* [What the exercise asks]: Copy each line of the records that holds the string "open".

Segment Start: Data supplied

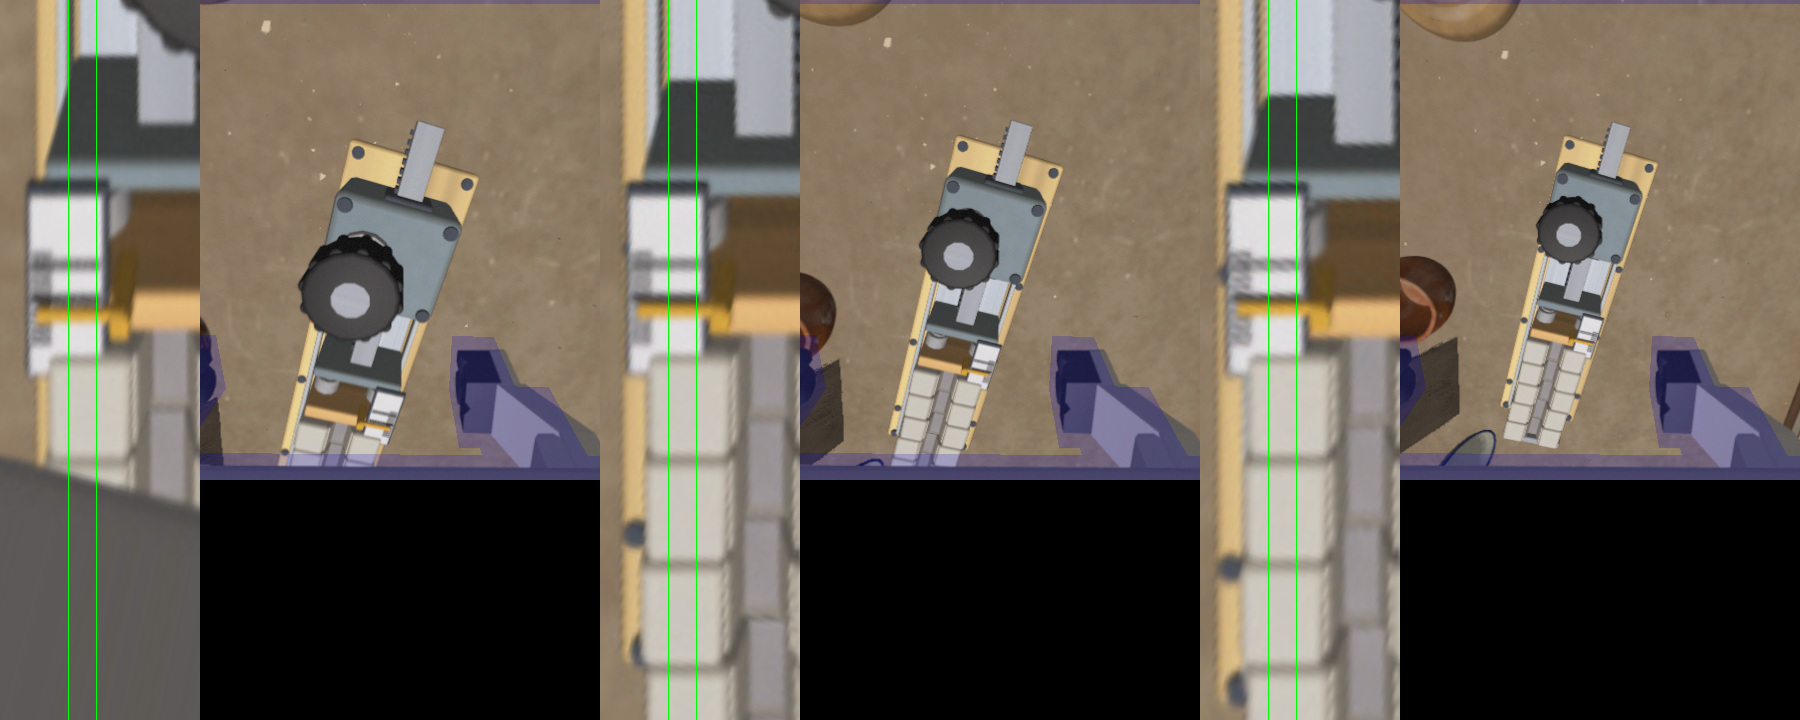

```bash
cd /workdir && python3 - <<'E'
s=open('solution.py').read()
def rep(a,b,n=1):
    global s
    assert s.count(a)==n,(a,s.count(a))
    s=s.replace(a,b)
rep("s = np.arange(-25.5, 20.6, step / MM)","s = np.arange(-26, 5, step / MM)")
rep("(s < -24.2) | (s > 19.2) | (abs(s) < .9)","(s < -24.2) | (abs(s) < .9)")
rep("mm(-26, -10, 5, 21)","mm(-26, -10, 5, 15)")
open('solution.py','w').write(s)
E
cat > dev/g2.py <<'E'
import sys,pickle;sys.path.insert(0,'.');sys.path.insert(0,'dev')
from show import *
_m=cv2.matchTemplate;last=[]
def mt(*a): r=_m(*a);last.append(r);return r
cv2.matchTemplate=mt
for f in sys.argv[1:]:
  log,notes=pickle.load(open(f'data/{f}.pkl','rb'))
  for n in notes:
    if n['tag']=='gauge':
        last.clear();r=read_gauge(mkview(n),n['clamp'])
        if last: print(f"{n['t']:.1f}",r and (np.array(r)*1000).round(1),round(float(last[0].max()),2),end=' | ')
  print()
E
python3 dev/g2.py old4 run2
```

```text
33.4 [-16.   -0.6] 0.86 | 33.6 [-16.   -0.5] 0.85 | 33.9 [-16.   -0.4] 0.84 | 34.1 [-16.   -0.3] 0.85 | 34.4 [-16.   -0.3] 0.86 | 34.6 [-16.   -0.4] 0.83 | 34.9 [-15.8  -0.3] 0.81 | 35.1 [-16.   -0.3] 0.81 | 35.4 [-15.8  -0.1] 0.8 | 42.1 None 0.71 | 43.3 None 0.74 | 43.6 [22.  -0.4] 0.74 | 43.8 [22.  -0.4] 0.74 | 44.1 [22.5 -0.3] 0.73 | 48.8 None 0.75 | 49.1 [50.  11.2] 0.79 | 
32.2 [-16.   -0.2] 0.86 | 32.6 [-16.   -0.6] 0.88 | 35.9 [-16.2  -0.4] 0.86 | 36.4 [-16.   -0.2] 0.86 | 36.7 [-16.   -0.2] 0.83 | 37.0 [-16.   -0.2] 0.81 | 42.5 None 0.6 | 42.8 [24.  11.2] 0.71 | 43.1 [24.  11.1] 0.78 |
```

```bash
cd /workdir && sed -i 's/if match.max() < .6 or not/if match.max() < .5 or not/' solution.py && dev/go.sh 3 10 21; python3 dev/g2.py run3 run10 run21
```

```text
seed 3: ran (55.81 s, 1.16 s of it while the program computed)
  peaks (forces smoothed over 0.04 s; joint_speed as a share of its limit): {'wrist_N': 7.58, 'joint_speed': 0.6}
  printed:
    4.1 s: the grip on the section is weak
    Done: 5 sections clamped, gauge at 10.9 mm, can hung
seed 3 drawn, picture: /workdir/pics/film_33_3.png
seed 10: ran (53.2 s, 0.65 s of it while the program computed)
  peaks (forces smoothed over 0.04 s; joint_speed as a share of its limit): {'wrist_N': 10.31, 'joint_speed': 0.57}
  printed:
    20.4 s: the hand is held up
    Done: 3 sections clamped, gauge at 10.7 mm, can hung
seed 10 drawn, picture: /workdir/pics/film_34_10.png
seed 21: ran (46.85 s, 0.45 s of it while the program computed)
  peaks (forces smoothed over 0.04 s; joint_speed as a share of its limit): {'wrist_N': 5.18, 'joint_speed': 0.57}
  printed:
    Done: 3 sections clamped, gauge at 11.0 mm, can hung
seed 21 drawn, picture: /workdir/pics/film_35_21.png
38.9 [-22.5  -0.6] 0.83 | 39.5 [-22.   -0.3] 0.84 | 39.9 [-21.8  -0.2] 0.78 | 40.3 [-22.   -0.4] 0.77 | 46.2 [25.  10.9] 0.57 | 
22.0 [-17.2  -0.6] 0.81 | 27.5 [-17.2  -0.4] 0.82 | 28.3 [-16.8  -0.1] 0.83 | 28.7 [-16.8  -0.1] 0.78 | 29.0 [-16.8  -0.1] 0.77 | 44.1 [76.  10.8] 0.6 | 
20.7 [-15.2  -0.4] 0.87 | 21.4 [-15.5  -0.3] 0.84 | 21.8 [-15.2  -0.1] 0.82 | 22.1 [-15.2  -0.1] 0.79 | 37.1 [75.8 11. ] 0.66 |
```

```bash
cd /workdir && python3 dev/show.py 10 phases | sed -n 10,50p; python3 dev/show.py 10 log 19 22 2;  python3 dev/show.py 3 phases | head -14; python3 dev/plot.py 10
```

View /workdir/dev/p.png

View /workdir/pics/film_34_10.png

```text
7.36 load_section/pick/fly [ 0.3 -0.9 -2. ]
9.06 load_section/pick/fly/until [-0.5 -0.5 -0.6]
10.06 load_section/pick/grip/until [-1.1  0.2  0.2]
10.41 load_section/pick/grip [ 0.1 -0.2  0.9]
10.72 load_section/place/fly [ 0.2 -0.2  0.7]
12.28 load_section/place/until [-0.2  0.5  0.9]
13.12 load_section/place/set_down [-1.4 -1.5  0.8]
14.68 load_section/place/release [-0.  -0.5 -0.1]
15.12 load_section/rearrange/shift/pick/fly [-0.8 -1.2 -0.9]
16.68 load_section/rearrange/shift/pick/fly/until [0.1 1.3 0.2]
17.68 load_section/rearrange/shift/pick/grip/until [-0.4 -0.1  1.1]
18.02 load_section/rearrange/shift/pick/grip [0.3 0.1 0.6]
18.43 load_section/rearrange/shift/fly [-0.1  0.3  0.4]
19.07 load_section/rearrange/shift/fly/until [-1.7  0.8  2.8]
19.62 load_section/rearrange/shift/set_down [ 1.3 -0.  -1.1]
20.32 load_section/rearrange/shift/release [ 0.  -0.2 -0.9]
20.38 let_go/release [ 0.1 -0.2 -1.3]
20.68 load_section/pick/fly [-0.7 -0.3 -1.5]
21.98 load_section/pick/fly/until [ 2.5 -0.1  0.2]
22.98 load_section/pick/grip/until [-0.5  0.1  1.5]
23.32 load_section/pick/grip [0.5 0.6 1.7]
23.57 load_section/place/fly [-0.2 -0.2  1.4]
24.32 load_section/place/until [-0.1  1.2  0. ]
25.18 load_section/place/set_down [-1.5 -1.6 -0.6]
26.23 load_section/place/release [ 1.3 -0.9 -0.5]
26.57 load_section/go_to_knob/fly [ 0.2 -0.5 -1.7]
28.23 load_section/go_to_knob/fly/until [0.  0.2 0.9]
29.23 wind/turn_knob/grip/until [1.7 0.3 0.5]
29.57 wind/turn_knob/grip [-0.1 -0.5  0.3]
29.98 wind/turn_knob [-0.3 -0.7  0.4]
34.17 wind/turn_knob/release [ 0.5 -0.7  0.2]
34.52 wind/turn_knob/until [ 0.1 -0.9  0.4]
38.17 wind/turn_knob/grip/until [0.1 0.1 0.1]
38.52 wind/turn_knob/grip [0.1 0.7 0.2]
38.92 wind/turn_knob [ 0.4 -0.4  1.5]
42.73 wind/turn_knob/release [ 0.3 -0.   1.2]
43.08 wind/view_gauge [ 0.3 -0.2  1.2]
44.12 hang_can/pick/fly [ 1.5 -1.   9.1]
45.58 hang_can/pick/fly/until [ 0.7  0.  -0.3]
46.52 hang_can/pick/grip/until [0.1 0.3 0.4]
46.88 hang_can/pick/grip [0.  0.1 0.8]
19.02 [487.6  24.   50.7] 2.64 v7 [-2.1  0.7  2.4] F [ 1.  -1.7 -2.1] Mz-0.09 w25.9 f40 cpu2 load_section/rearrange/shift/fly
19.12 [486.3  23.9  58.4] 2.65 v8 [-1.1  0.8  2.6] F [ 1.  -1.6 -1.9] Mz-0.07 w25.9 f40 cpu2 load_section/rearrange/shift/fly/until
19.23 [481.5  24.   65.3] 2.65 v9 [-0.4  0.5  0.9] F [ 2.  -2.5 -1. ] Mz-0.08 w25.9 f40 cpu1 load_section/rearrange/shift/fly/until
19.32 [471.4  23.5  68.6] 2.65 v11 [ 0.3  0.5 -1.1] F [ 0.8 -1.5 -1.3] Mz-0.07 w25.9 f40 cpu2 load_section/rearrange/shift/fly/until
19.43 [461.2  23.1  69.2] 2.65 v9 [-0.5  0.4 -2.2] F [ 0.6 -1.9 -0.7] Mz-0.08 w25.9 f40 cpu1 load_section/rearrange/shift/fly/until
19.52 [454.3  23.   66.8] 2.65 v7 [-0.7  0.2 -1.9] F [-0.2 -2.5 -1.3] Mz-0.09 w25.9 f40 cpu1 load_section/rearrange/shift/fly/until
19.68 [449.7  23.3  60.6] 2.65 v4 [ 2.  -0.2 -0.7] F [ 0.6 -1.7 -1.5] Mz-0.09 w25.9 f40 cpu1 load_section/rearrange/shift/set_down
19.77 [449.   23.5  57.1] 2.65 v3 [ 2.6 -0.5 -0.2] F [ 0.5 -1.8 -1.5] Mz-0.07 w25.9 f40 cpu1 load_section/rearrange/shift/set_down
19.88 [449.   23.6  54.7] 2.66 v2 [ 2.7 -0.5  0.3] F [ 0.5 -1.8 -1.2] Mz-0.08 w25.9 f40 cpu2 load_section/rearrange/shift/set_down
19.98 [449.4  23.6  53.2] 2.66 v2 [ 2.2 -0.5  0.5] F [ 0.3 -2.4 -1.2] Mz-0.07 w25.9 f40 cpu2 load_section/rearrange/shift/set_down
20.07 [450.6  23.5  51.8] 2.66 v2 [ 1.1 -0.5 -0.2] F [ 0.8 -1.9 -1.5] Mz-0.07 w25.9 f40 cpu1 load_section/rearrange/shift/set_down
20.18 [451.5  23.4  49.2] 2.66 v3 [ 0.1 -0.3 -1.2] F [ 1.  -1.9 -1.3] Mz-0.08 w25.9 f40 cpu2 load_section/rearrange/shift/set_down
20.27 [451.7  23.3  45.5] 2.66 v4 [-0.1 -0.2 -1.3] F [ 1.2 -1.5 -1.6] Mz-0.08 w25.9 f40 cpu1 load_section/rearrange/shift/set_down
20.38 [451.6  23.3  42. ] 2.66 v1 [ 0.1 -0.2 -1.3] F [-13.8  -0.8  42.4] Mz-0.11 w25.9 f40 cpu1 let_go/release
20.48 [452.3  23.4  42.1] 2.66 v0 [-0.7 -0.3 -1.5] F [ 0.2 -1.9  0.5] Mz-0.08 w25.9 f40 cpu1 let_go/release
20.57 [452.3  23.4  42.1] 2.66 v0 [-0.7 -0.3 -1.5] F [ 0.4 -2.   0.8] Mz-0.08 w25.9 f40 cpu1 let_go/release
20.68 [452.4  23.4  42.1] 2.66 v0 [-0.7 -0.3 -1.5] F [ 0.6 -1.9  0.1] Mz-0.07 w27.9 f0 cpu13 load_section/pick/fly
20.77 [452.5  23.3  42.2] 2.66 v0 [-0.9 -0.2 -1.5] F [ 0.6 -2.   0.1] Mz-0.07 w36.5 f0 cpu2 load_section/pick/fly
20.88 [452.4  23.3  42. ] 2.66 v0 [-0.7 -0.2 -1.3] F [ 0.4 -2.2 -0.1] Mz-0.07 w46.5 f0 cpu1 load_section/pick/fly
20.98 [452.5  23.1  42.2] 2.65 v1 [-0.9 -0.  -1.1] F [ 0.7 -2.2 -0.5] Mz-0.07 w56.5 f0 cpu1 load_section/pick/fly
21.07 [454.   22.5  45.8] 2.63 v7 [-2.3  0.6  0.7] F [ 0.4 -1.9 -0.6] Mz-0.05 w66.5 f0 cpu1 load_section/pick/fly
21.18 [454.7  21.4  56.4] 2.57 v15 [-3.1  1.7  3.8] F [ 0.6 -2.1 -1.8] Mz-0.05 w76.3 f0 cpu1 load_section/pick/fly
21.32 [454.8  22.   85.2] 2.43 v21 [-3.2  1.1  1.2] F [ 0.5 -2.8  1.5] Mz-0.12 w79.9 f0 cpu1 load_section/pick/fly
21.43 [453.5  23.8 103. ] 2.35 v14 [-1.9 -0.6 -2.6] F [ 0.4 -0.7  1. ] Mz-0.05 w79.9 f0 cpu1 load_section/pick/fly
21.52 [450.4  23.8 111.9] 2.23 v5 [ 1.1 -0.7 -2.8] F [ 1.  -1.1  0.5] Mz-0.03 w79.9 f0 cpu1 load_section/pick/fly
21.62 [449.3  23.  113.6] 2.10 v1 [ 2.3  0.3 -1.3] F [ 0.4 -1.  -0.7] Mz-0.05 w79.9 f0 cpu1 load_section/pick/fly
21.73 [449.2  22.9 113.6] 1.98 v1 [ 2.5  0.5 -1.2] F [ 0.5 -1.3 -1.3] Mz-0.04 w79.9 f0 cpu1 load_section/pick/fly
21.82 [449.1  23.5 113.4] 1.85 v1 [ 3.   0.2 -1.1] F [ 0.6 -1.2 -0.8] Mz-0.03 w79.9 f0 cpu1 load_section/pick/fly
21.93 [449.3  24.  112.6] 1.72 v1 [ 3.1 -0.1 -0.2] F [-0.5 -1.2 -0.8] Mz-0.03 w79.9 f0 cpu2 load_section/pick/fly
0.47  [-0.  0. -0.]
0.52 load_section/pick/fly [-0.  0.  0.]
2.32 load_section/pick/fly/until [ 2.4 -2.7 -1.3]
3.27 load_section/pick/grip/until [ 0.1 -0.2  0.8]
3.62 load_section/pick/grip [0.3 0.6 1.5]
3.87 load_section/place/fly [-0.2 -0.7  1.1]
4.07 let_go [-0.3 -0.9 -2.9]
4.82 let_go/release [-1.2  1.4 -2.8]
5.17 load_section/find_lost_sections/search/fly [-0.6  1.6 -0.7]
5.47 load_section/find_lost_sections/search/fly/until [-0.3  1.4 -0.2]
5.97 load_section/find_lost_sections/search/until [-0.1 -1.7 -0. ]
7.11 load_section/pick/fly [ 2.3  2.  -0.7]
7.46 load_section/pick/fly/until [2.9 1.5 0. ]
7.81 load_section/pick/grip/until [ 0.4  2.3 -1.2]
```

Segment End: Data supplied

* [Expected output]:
s=open('solution.py').read()
open('solution.py','w').write(s)
  log,notes=pickle.load(open(f'data/{f}.pkl','rb'))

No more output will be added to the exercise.